British workers are working more than 5 weeks for free per year and Britain voting to leave the EU in June might make things worse.

UK’s professionals are working 26.5 days more than their contracted hours each year without being paid overtime.

This amounts to 8 hours and 16 minutes instead of their contracted 7.5 hours per day according to CV-library, a UK independent job site that conducted a survey of more than 20,000 British workers.

With the average UK salary currently standing at £32,939, this suggests an average British worker should earn an additional £3,352 for free days worked, according to the survey of over 20,000 British workers.

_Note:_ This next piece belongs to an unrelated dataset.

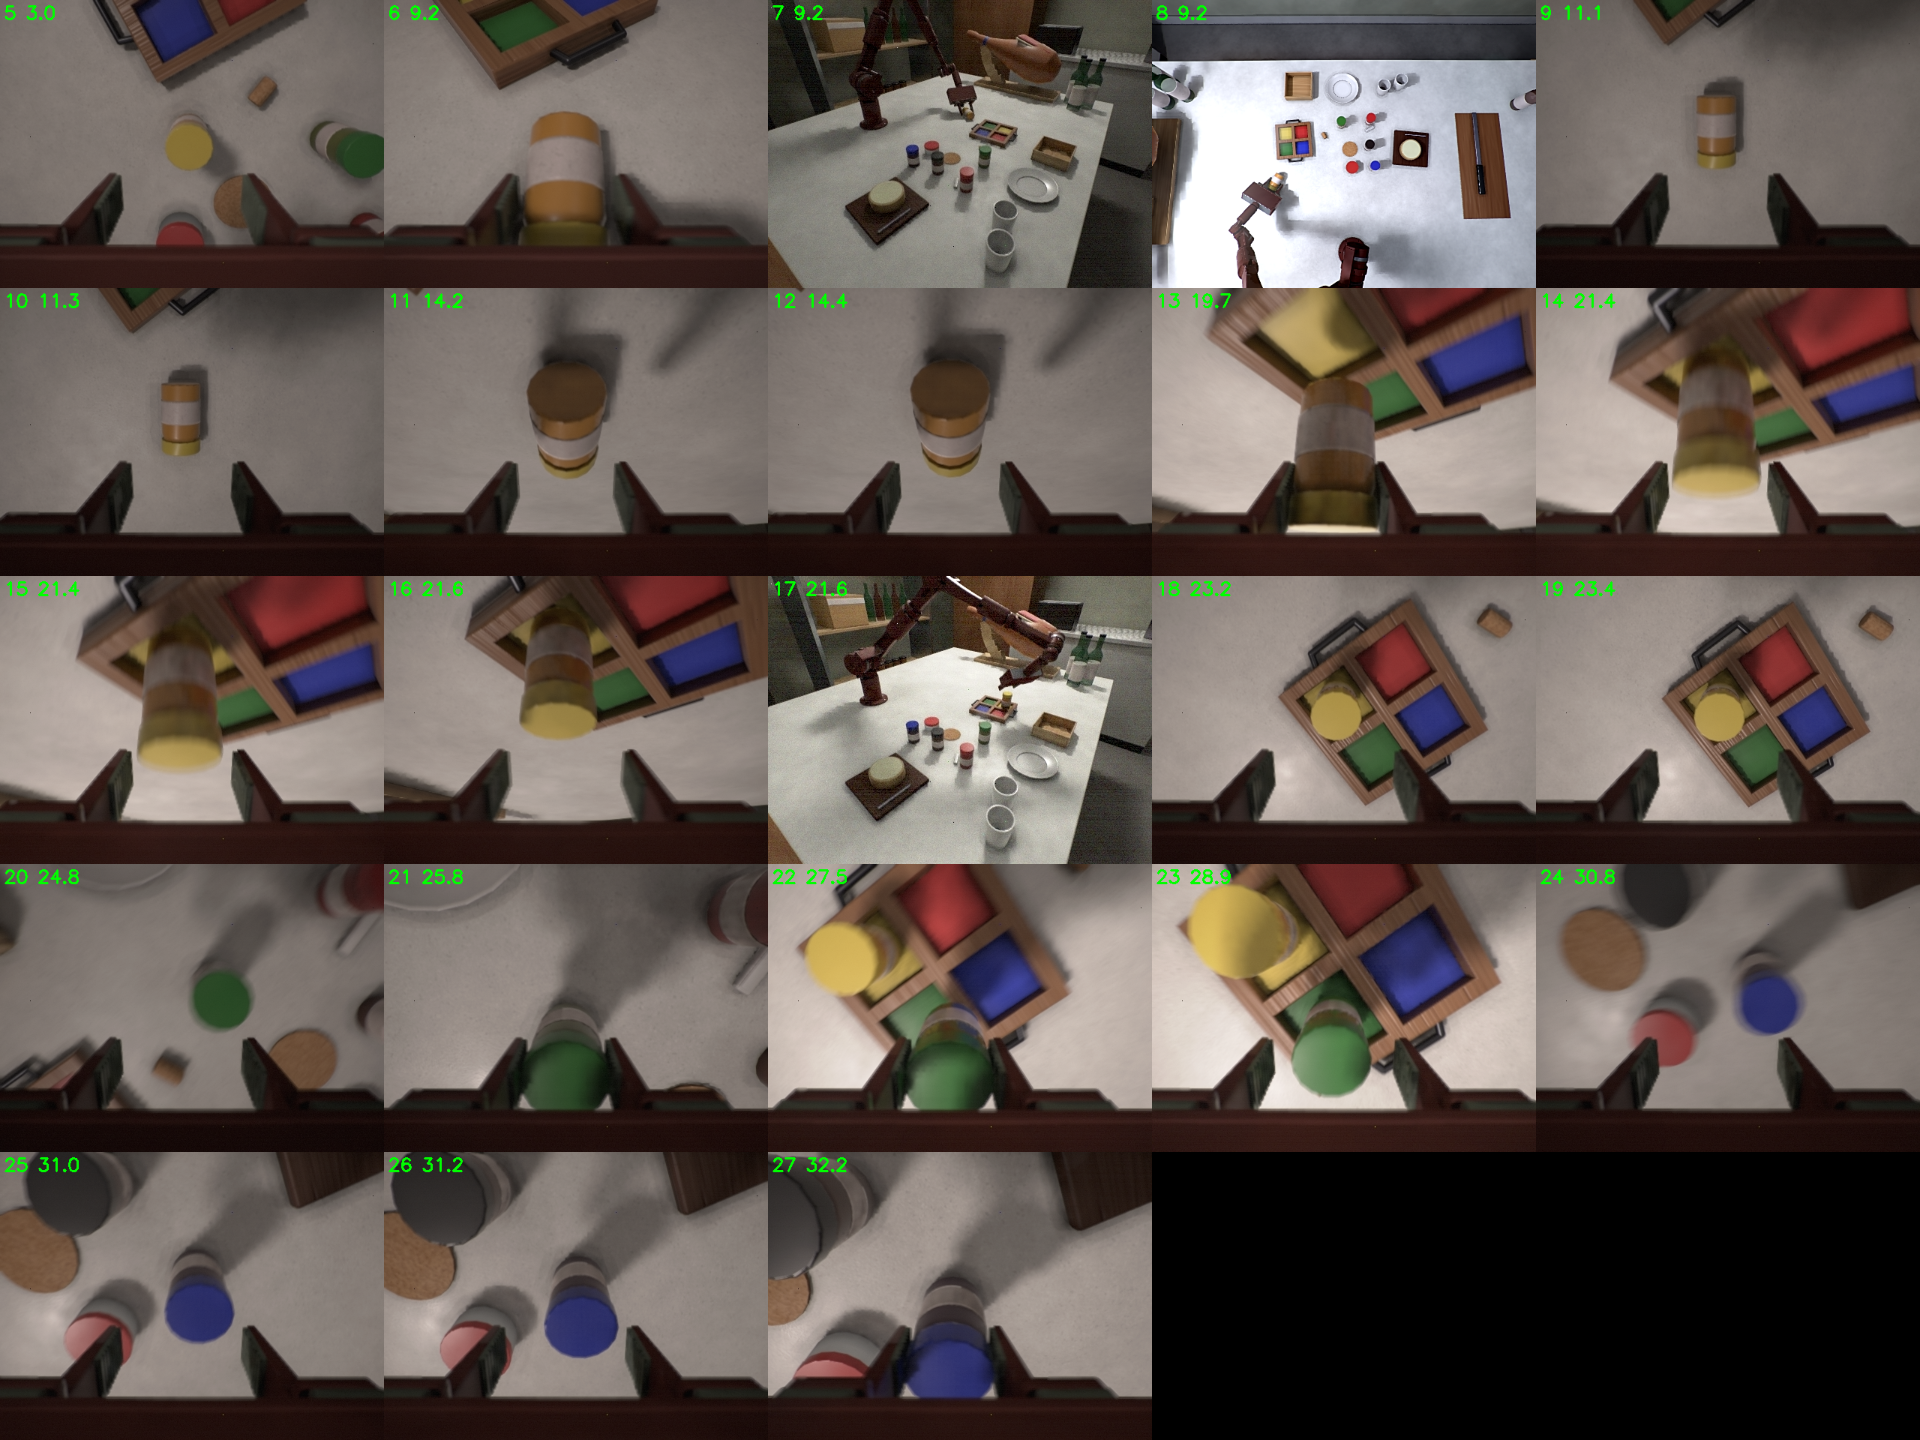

Salaries have declined by nearly 1 per cent from the January to March 2016 compared to October to December 2015.

The numbers are expected to drop even further with the introduction of the living wage and worries over the EU referendum, according to Lee Biggins, founder and managing director of CV-Library.

Over 14 per cent of full-time employees are already working over 10 hours per day, far exceeding the 48 hours per week limit currently imposed by EU employment laws.

(CV-library)

But there is no guarantee this laws could still protect British workers if the UK was to leave Europe.

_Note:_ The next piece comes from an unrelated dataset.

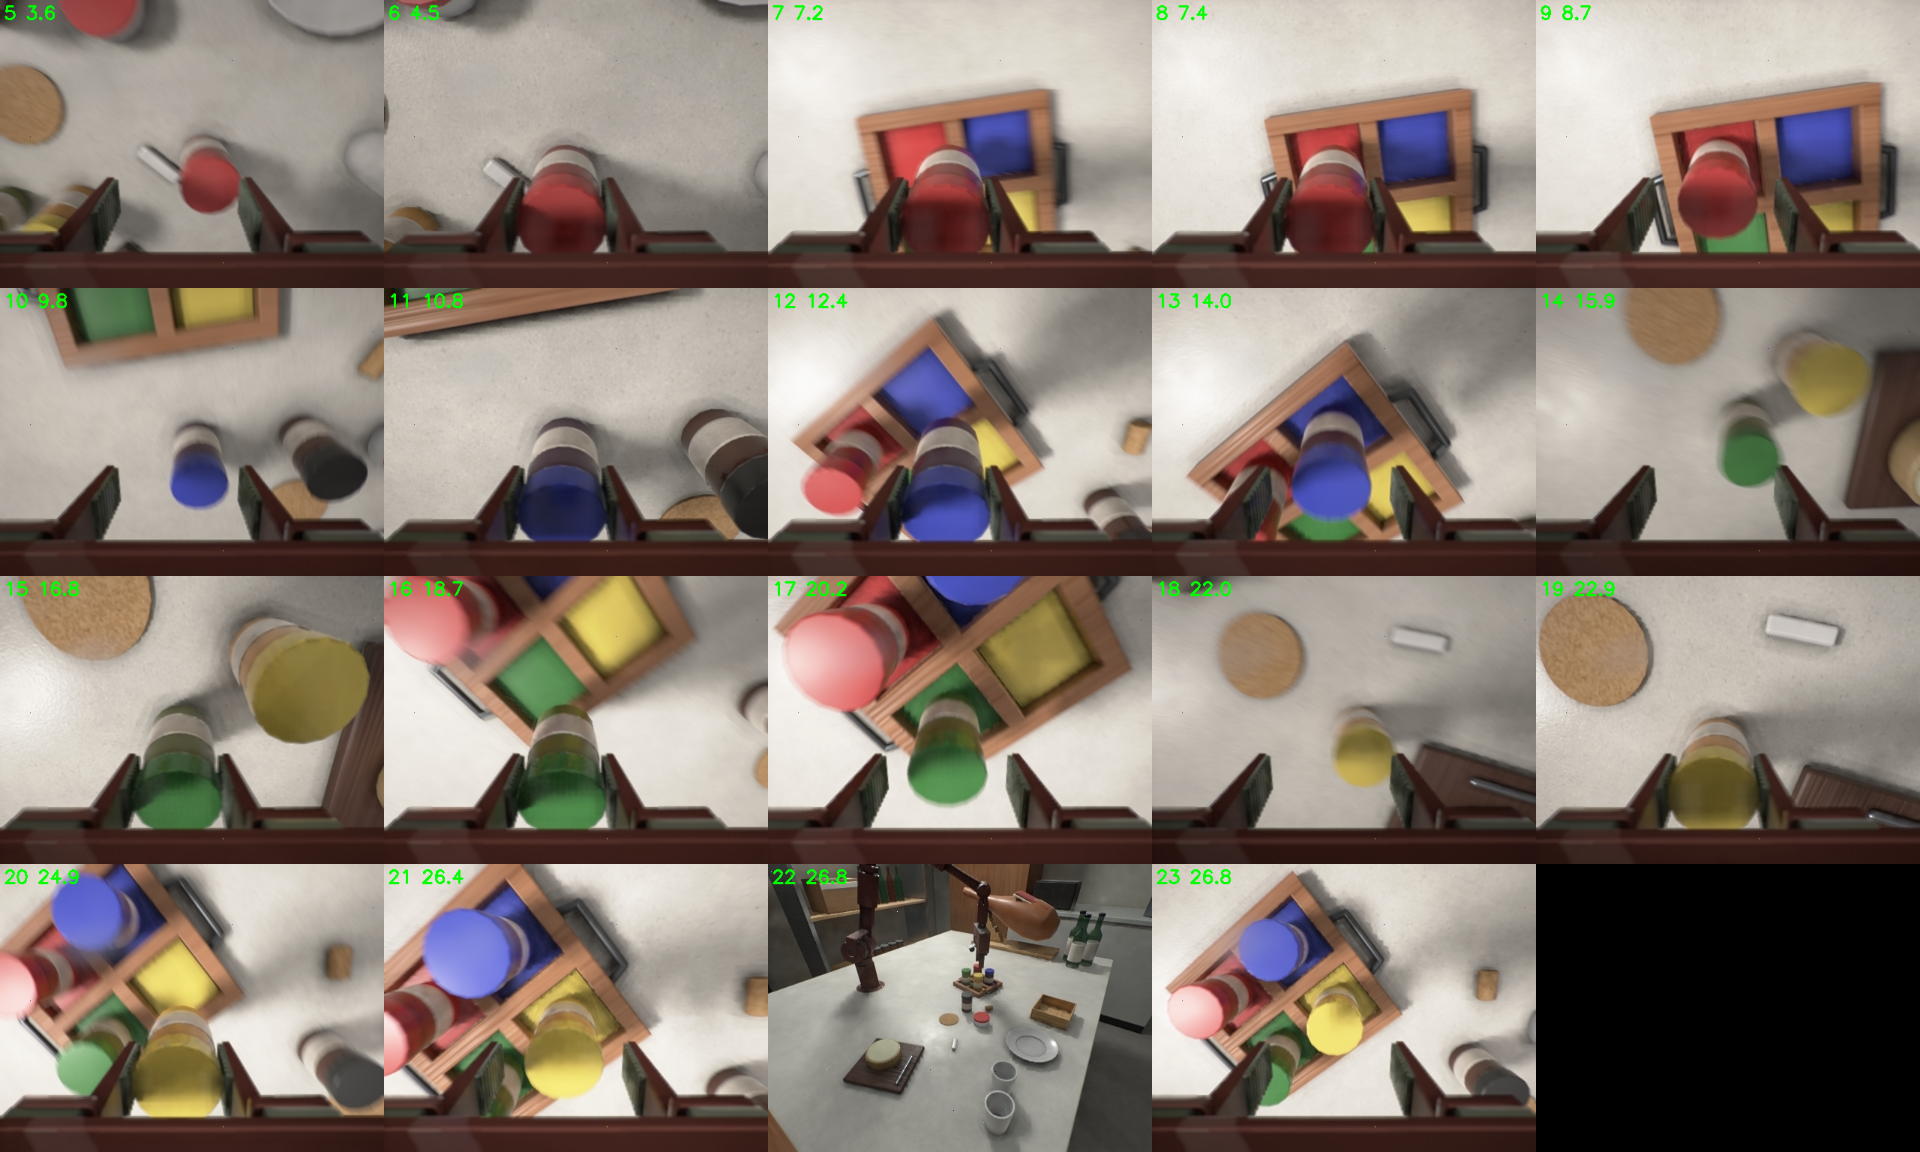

“There are so many questions still unanswered regarding the EU referendum, and for UK workers many of these questions are surrounding the current EU employment laws. if we leave the EU and the security blanket of a maximum 48 hour week is removed then UK workers could face even longer working days,” Biggins explained.

The research also uncovered how the number of average hours worked varies across the UK.

Full time employees in Scotland work the most overtime for free at 42 days, 5 hours and 38 minutes, meaning they are underpaid by £5,239, CV-Library said.

They are followed by professionals in the South West of England who are working 23 days and 49 minutes for free and are underpaid by £2,685.

People from the North West do the least overtime hours with “just” 30 extra unpaid days every year. They are underpaid by £3,557.

Waitrose, the supermarket arm of the John Lewis partnership, has stopped overtime pay or higher rates on Sundays for staff hired after February 1 2016. The grocer has denied that the changes were linked to the national living wage which raised hourly pay by 50p from 6.70 per hours to £7.20 an hour on April 1.

Tesco, B&Q, Next and Whitbread are some of the multimillion pound firms who have reduced costs, though none have said the decision was linked to the living wage.